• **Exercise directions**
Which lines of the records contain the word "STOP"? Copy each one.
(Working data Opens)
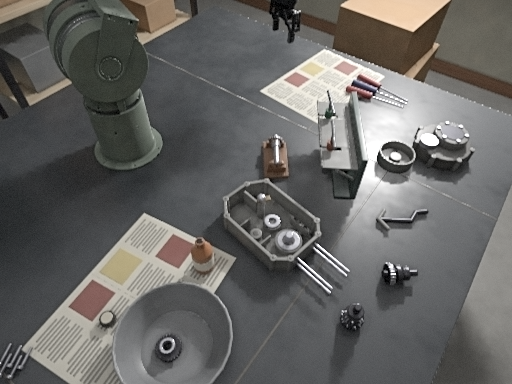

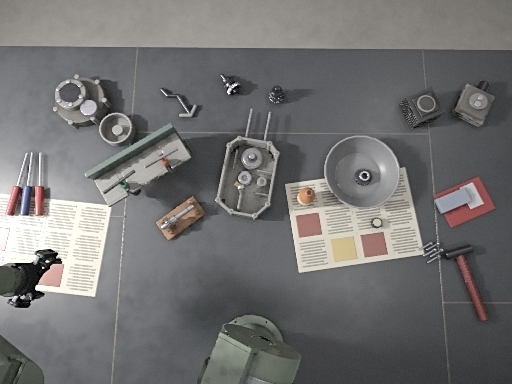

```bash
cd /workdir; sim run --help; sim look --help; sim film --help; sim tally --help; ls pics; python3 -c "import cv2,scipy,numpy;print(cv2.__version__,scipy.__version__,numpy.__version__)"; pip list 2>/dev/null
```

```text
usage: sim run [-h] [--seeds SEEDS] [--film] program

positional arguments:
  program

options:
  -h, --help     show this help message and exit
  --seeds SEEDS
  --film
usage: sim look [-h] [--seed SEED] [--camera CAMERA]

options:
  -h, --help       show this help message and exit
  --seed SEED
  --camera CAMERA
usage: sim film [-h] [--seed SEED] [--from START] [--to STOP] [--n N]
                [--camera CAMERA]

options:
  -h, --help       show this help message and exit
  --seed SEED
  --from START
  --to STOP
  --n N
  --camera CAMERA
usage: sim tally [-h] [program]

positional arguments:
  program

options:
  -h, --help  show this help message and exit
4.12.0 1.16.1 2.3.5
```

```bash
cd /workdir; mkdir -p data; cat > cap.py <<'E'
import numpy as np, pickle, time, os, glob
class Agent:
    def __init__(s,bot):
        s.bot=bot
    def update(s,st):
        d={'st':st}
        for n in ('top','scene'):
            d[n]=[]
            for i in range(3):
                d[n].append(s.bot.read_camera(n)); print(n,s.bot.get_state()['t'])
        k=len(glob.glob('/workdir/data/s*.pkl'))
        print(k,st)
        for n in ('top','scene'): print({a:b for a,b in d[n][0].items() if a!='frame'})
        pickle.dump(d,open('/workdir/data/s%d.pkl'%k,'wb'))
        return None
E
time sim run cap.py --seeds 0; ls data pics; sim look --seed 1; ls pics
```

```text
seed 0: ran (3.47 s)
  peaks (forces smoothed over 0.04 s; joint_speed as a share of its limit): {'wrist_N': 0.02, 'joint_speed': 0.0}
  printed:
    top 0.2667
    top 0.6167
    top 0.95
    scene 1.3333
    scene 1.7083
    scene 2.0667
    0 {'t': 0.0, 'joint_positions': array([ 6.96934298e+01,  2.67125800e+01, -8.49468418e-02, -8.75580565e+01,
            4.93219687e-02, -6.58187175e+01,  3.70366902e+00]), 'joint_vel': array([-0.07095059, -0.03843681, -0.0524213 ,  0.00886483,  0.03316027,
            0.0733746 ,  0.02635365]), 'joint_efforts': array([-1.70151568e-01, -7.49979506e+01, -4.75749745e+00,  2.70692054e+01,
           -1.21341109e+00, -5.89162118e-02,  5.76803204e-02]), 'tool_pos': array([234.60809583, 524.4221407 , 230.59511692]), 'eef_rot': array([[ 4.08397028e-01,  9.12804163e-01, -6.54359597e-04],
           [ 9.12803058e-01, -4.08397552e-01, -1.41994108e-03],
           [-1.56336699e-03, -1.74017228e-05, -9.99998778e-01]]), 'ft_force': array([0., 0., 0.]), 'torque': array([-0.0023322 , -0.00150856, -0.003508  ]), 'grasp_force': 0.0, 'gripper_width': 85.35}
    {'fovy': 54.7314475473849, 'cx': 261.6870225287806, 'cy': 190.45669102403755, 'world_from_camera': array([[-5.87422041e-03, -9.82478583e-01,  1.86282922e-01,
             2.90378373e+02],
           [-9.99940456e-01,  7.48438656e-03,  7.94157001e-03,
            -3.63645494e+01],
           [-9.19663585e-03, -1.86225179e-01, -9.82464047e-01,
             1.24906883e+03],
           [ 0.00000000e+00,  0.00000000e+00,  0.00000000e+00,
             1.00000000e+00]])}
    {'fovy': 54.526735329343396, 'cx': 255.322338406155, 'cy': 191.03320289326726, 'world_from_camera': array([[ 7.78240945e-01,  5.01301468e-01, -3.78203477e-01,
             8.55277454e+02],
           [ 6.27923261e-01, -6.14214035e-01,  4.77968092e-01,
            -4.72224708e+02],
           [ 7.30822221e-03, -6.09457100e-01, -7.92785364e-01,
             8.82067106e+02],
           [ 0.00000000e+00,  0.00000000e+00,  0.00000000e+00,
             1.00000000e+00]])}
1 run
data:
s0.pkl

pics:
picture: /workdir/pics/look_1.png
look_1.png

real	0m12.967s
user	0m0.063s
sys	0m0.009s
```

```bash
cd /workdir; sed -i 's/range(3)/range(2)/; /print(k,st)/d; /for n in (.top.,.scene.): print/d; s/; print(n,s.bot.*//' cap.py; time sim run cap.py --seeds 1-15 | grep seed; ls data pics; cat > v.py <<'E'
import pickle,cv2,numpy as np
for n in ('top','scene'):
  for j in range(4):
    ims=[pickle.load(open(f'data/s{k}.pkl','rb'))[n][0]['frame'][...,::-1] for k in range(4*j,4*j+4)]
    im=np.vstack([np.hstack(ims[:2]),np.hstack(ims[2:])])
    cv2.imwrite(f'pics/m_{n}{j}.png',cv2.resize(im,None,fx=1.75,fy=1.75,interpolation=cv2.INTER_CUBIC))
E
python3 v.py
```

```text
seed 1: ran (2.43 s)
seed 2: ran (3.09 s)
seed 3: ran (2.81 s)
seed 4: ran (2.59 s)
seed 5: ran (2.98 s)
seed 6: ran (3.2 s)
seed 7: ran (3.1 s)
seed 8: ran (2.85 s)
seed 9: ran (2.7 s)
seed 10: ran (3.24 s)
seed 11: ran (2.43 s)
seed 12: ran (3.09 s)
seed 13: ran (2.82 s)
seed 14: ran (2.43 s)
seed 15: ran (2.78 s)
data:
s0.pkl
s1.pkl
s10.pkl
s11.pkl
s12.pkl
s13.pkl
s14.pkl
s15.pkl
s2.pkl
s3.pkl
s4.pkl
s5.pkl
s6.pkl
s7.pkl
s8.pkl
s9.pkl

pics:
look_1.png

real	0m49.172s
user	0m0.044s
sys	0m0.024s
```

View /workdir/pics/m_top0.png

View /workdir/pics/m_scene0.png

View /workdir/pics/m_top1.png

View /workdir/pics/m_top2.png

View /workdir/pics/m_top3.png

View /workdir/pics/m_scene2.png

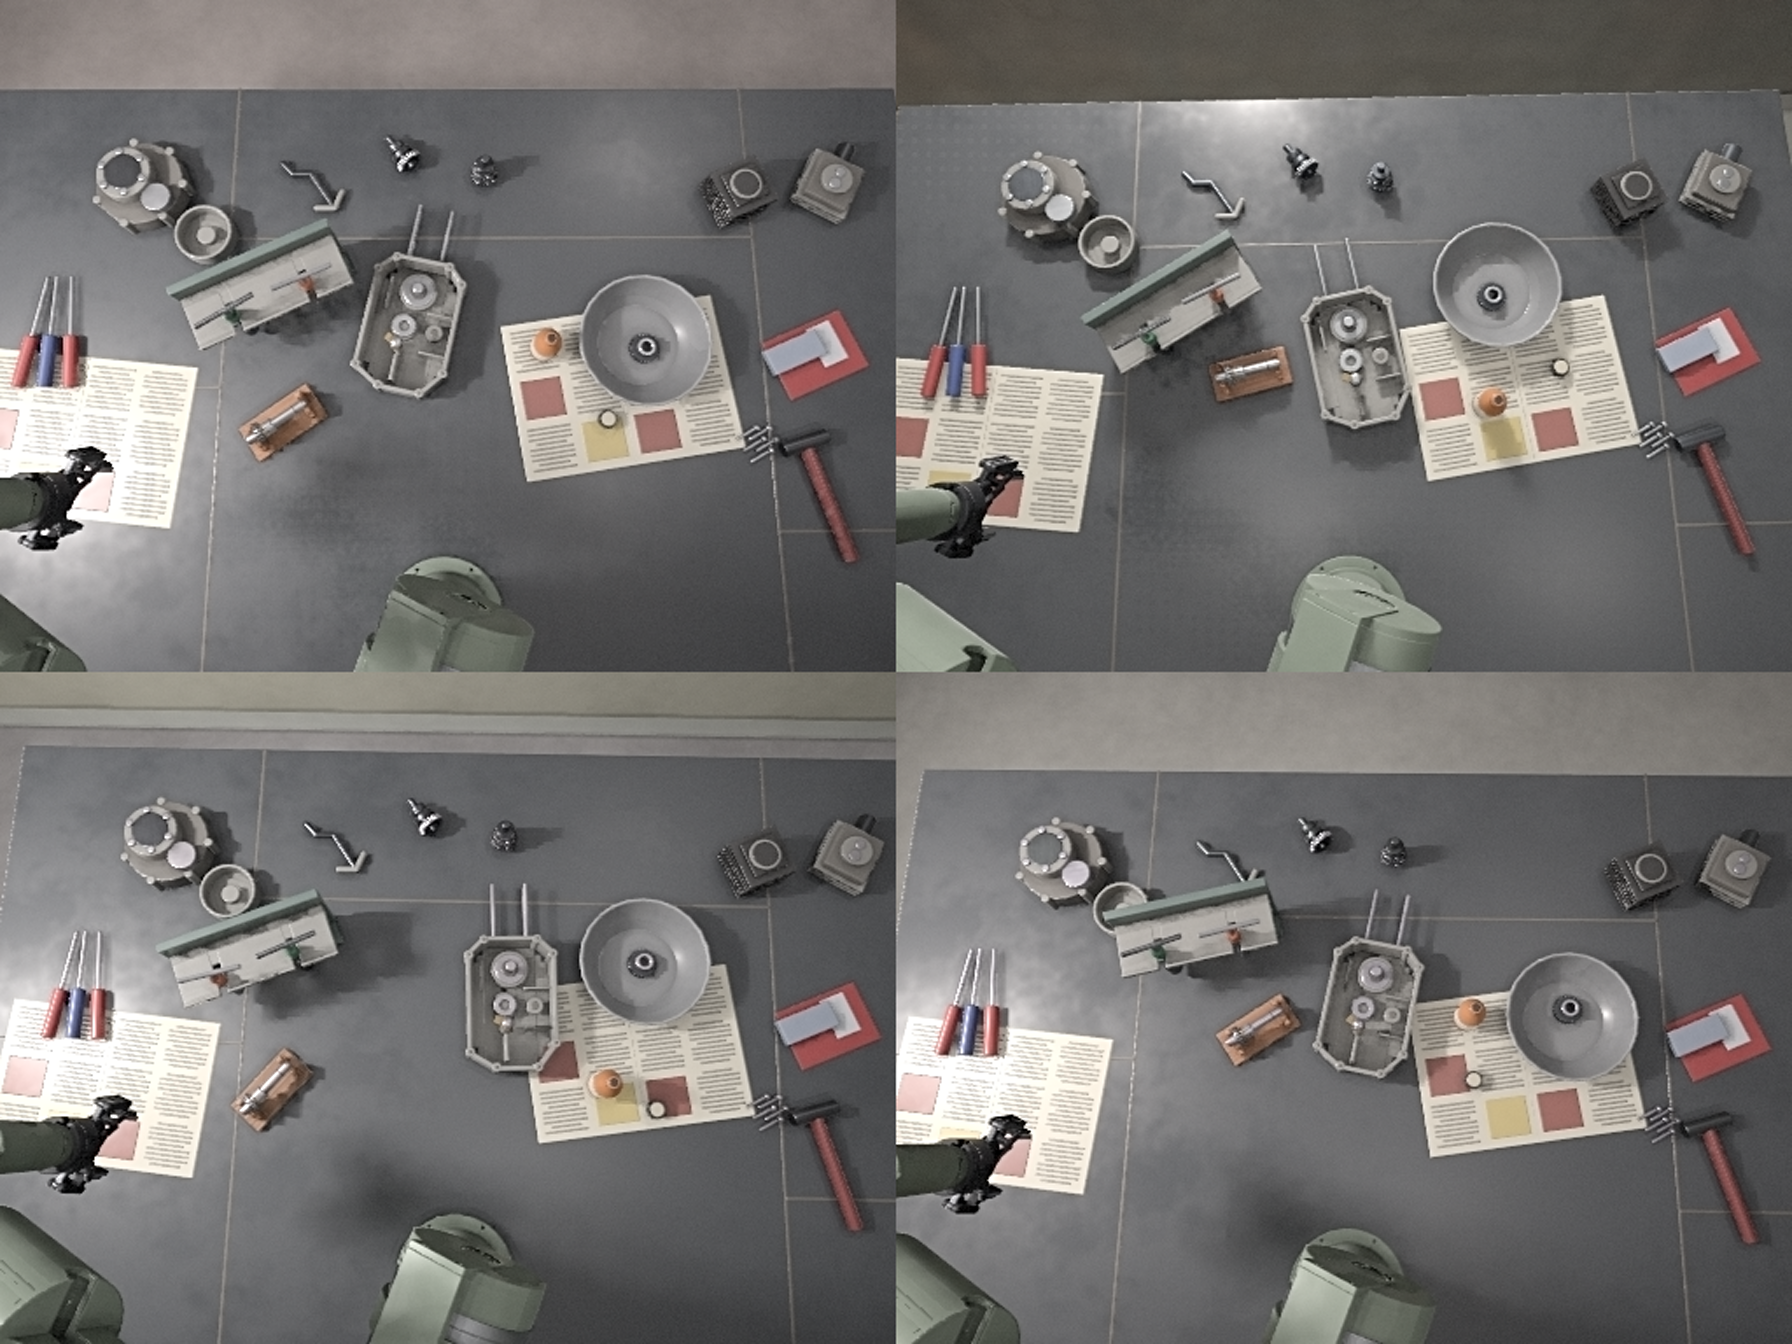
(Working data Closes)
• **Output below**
usage: sim film [-h] [--seed SEED] [--from START] [--to STOP] [--n N]
  --to STOP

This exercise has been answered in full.